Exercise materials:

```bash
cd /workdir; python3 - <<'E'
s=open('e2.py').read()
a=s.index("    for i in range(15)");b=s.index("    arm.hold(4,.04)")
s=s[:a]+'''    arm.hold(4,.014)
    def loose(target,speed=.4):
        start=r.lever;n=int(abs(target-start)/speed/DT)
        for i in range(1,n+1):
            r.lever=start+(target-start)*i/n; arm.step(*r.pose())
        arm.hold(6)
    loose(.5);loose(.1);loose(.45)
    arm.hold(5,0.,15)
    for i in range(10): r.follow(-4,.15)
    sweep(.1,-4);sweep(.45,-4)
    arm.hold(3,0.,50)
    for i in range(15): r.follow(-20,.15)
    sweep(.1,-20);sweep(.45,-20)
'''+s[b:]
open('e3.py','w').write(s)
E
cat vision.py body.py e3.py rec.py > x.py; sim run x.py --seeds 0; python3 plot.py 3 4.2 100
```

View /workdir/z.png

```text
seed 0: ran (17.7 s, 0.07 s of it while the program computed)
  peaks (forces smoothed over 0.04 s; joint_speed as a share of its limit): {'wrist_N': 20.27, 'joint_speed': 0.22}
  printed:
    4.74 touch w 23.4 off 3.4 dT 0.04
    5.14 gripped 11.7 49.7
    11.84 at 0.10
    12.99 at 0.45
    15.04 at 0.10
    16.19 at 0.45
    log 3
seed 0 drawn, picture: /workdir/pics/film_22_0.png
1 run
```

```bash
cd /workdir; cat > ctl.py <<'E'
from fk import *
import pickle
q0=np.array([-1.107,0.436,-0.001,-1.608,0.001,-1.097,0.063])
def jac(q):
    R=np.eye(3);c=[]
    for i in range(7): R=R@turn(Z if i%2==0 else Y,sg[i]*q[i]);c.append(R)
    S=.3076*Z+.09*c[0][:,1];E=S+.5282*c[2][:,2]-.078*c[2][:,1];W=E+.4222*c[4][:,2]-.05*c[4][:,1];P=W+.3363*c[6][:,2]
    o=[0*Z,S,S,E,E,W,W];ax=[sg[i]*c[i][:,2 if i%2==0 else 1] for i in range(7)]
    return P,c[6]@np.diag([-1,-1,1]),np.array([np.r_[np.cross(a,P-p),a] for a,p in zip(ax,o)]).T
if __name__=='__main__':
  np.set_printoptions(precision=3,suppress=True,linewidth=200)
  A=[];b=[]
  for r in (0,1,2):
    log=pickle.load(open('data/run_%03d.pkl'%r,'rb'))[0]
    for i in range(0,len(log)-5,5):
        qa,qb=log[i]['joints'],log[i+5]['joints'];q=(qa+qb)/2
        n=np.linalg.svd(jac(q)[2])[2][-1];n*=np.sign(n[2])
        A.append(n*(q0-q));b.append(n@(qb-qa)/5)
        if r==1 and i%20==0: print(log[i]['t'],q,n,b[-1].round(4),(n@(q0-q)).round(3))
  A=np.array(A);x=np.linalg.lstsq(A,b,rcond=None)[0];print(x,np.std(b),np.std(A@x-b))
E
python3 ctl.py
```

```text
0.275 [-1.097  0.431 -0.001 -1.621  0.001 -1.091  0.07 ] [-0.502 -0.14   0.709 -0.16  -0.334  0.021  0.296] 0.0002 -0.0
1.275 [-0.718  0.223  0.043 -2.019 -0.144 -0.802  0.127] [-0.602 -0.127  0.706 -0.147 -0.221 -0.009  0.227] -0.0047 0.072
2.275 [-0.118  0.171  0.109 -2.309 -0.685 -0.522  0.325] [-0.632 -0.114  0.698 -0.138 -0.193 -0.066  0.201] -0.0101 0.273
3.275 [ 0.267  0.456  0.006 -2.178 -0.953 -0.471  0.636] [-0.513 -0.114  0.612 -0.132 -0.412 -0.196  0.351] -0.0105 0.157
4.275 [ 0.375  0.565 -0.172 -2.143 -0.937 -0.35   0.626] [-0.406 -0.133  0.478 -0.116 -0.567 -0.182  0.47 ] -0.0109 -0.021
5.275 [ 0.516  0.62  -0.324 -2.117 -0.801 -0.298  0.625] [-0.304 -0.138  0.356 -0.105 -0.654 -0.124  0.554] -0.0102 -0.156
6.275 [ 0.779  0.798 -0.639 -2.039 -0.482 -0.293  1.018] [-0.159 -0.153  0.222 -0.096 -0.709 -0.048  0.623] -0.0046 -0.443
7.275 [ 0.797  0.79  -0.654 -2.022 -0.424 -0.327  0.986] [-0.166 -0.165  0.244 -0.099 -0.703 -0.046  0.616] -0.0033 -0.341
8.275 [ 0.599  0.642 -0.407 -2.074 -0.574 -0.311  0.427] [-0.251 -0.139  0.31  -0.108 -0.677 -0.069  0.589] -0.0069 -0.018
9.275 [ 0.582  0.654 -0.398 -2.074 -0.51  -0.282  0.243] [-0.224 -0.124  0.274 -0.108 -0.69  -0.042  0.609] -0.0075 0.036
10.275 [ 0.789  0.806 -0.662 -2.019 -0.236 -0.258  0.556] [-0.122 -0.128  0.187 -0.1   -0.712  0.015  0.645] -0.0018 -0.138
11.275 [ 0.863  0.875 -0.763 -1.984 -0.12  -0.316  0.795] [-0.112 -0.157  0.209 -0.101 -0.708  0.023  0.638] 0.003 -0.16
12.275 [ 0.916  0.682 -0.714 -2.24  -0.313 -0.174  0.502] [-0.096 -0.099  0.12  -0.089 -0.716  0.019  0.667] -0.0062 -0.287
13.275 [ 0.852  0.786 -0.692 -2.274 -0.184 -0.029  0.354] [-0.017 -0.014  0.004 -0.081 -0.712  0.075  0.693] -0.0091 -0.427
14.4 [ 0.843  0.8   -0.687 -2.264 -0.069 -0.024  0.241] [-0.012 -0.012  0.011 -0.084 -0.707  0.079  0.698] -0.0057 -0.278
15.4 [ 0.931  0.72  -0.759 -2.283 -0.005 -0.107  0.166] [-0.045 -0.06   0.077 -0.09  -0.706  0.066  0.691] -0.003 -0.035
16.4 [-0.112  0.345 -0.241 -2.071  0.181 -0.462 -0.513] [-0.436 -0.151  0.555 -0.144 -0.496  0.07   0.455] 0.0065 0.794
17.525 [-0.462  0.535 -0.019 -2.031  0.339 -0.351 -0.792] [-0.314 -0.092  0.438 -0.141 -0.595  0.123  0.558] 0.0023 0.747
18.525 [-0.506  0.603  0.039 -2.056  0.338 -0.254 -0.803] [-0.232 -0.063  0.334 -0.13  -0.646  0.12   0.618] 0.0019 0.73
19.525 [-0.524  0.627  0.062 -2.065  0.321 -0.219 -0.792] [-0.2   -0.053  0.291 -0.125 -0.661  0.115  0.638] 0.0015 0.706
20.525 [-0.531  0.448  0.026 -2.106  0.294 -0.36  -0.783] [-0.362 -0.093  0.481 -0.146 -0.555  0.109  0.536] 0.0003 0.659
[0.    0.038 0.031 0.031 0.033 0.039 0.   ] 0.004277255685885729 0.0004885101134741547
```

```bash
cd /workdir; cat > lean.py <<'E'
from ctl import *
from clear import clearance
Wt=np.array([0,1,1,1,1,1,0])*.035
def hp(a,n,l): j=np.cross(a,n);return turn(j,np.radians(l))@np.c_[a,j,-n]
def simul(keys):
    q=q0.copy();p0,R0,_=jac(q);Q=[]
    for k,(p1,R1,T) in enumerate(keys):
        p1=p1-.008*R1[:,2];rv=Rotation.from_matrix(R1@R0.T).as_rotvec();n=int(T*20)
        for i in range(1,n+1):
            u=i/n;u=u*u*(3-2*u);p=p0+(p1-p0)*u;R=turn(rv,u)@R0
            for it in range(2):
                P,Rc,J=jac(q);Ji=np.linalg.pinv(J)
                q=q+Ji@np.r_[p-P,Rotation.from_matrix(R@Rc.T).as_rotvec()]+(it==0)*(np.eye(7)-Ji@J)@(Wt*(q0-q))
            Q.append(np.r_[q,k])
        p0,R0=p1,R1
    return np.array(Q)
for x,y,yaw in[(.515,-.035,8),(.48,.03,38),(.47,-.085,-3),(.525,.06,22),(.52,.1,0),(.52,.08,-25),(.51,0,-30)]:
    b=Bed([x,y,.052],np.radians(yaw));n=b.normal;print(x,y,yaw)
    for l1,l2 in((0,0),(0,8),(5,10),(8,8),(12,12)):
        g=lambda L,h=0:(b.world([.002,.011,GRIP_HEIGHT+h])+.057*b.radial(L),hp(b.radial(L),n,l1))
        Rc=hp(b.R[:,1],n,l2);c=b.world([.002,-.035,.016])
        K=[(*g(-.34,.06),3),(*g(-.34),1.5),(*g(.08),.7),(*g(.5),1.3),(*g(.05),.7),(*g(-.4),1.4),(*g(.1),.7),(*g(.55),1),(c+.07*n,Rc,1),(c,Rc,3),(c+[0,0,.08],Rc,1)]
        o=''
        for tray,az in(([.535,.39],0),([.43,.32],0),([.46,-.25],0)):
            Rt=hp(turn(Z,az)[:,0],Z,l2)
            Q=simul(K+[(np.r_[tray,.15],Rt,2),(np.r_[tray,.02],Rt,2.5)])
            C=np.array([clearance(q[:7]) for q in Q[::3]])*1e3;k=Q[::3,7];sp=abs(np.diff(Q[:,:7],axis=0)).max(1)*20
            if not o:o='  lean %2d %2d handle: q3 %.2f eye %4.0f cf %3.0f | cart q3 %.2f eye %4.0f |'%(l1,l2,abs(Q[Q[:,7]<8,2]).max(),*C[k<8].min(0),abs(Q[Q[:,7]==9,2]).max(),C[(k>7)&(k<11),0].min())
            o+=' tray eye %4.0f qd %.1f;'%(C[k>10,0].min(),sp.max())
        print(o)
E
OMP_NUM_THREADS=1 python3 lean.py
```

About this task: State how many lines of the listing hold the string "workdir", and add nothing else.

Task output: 5